9 thoughts on “Slice of Life: Wondering About Wonder

  1. Gasp! The conclusion of this blog so speaks to me: “Curiosity drives independent work and thinking. And second, close reading could be authentically pursued when it is a possible source for answers we are driven to find. Thinking is hard but thinking about something we are interested in is, well interesting.” Poignant and true. How quickly once the year starts that we must practice the art of silence and let our students work through the workings of learning. What I’ve been trying to say in my last 4 blogs on 2 blog sites, you captured in just a few words.

  2. I really like this approach of asking and recording what students wonder about when going through a text. And I second the comment above regarding the conclusion of this post. I’ve been thinking about how to explain to students why we do close reading or how it’s valuable and you’ve hit it right on the head.
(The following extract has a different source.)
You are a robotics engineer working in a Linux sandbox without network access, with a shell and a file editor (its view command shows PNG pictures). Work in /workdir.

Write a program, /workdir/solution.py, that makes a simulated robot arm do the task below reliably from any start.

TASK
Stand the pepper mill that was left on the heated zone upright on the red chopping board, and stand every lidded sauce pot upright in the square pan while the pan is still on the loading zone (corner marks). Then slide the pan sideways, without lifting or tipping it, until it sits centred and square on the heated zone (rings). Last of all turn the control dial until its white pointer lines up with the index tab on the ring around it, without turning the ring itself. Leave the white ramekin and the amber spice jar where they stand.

  3. Wow! Thank you for taking us along on this journey in your classroom. I love the approach!! I share your struggle, especially in the beginning of the year, how much of me do I put out there. I love the idea of trying it two different ways and seeing what works. Thanks again, Julieanne! You always inspire me and make me think! 🙂

  4. I like hearing that you are beginning your work with students’ interests, not just reading from a group of already-prepared questions about the book, but also that they’re sharing their wonderings. Sometimes that connection to others helps guide thinking, too. How wonderful that you were able to spend a day with Vicki Vinton!

  5. I am journeying through “Absolutely Almost” using WRRD – and it’s an interesting one. It’s a new way of thinking and allowing the way our kids think to drive the instruction. That last line spoke volumes – because I am still sorting out so much, which makes it tricky…and interesting!

  6. The work we did this past Friday was liberating! We did the same work in class today, with Staying Fat for Sarah Byrnes. It allowed for richer conversations and a better understanding of the text!

  7. I love this glimpse into your class and thinking! I hope you will continue to update this as you continue through the book. What a great day to learn beside Vicki Vinton!

  8. Love your last line!!! This also jumped out at me: how much I do and how much students do. These first few weeks of school, I sometimes feel as if I am only hearing my voice…I work to hear from my children. A preschool teacher, I’m not familiar with the book Wonder, but, wow, I want to read it now!! Thank you!!

  9. What Readers Really Do has really pushed my thinking about reading & comprehension instruction. As others have pointed out, your last paragraph is so true! “Curiosity drives independent work and thinking.” This statement should be at the front and center of our work with children. Thanks so much for sharing this peek into your classroom, Julieanne!